Basically we want to shoot rays from the viewers eye to each patch.

Because our scene is represented with a signed distance field, we always know the distance to the nearest surface.

If there is ever a point along the ray where we are inside of something, and the distance to the surface is sufficient to occlude our patch, we know the patch isn’t visible.

Optimizing to make it practical

The number of patches depends on the settings, but a typical number after frustum culling might be 10,000.

Shooting 10,000 rays through complex SDFs is quite slow, thankfully it is turns out that each frame is generally very similar to the previous, so we can take advantage of temporal stability.

Typically I only end up tracing around 100 rays per frame.

This is done by tracking previous occlusion results, and storing a sphere that represents the most occluded point.

The next time around, for patches that were occluded, we can quickly retest them without needing the SDF, by using a sphere occludes sphere test.

If that fails, we can still optimize by starting the ray test near the point of previous occlusion.

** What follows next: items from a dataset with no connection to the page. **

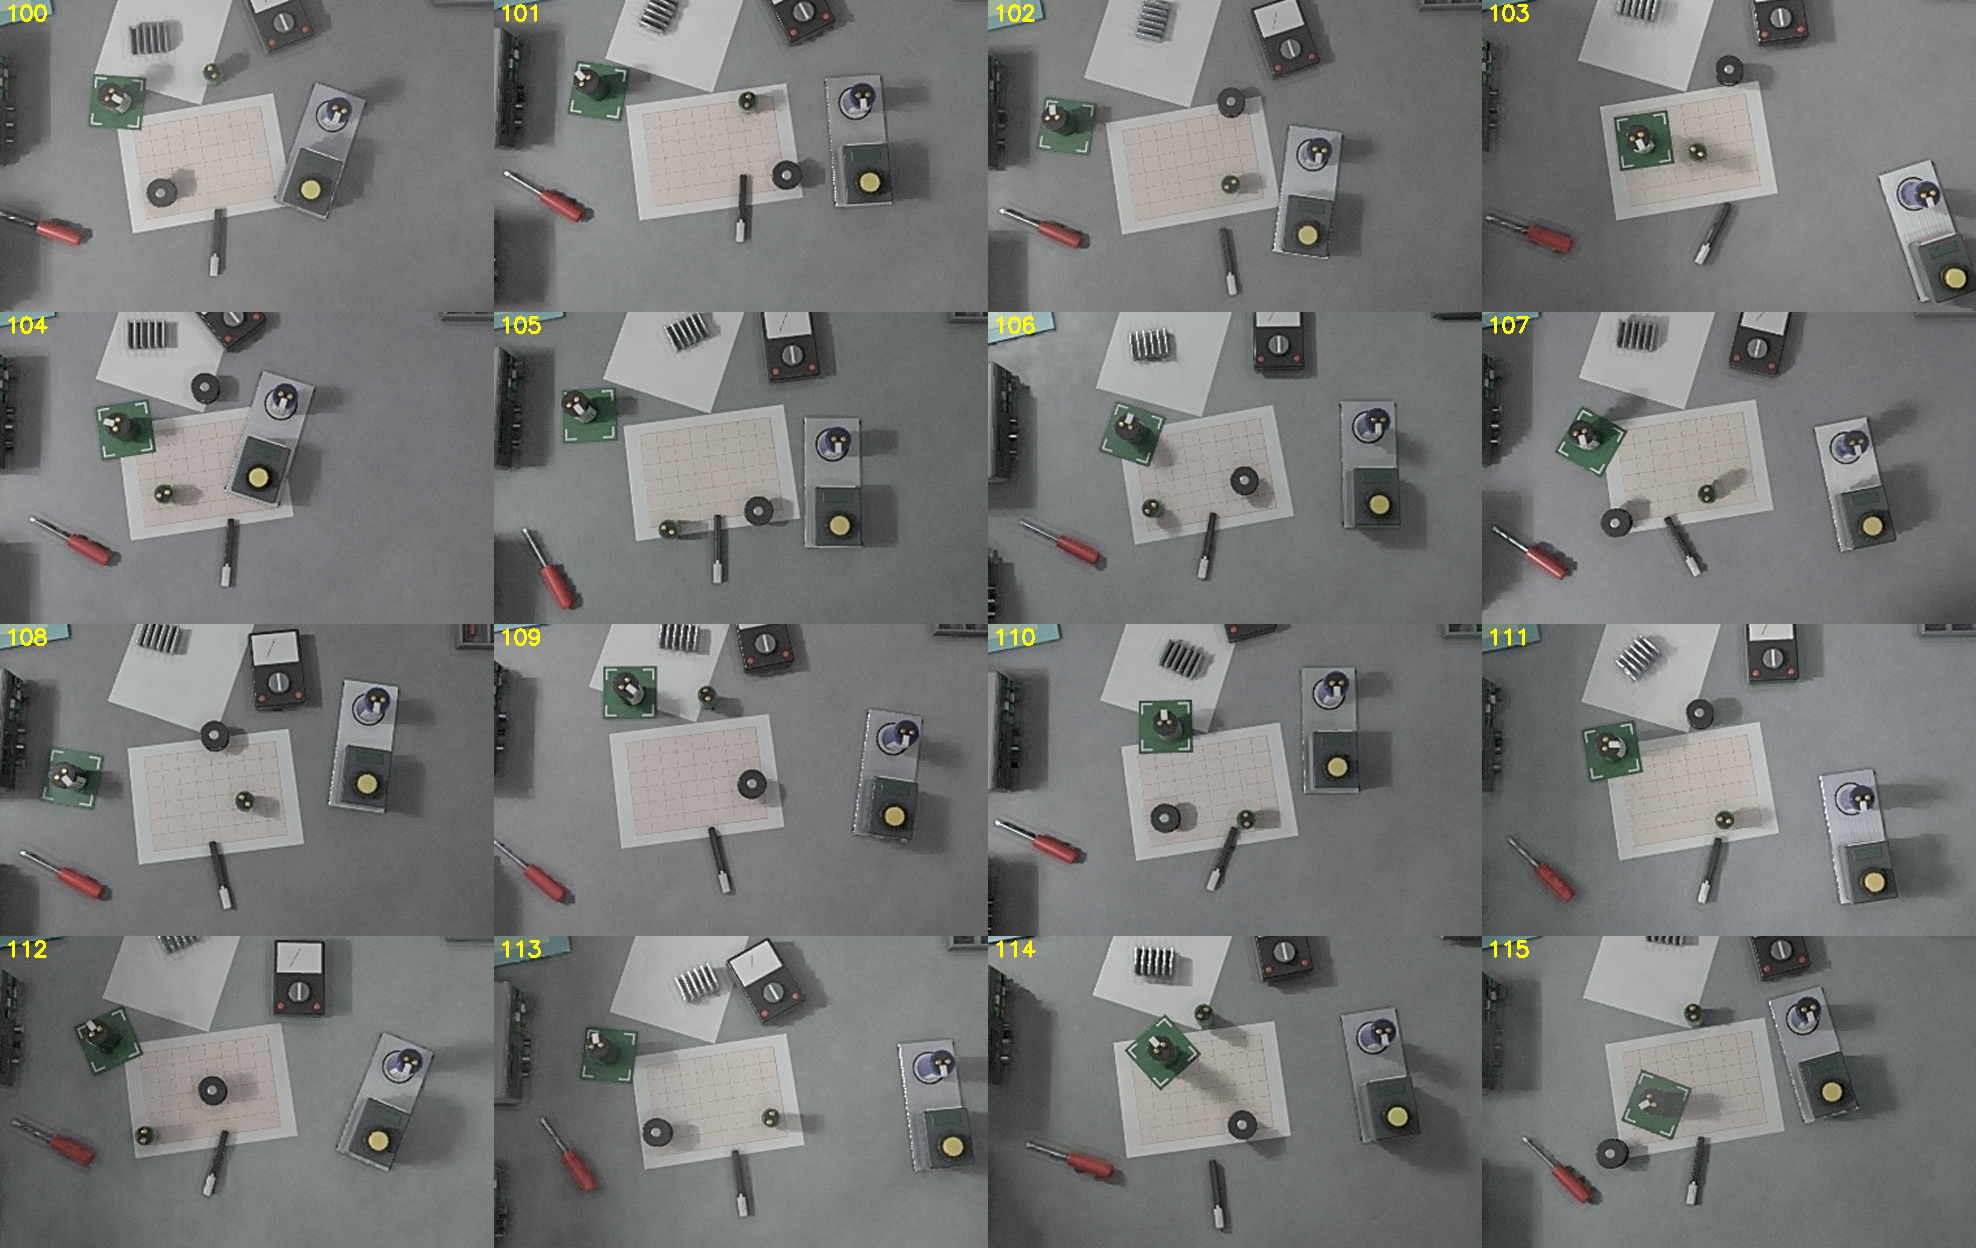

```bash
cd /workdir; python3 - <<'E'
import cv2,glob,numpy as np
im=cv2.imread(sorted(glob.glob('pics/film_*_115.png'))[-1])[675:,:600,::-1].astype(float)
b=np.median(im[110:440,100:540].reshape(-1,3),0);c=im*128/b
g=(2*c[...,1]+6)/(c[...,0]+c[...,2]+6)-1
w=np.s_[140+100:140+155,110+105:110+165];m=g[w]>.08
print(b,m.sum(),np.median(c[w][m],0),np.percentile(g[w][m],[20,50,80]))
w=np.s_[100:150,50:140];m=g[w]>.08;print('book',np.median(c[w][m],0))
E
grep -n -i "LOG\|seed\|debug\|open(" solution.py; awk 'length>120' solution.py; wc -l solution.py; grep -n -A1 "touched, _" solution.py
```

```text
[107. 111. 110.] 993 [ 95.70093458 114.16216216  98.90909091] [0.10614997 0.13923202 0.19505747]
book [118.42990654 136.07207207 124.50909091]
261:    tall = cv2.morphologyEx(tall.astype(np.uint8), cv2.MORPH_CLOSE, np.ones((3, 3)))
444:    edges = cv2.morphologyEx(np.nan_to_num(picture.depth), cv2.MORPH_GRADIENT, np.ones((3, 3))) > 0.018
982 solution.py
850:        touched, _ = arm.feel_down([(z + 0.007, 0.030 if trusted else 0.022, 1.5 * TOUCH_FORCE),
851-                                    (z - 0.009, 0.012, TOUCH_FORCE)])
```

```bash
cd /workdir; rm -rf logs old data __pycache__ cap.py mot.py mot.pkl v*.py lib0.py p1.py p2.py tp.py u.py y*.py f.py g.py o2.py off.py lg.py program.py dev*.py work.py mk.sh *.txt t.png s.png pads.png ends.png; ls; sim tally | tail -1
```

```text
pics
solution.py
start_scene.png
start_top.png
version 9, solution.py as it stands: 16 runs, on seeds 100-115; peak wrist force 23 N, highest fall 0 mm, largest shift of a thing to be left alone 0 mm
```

For patches that were previously not occluded, we can actually perform a fairly similar test, if there hasn’t been enough relative movement, there is no need to test the SDF, and we can assume the object is visible.

I differentiate between dynamic and static parts of the scene, as these temporal tests only work reliable for the static part.

I also use a timer to set a max time that this tracing process can run per frame.

Other Benefits

I track an occlusion ratio for each patch, this is between 0 and 1.

So even if something isn’t completely occluded I can still tell when it is partially occluded.

I use this occlusion ratio to adjust the priority for patch splitting and generation.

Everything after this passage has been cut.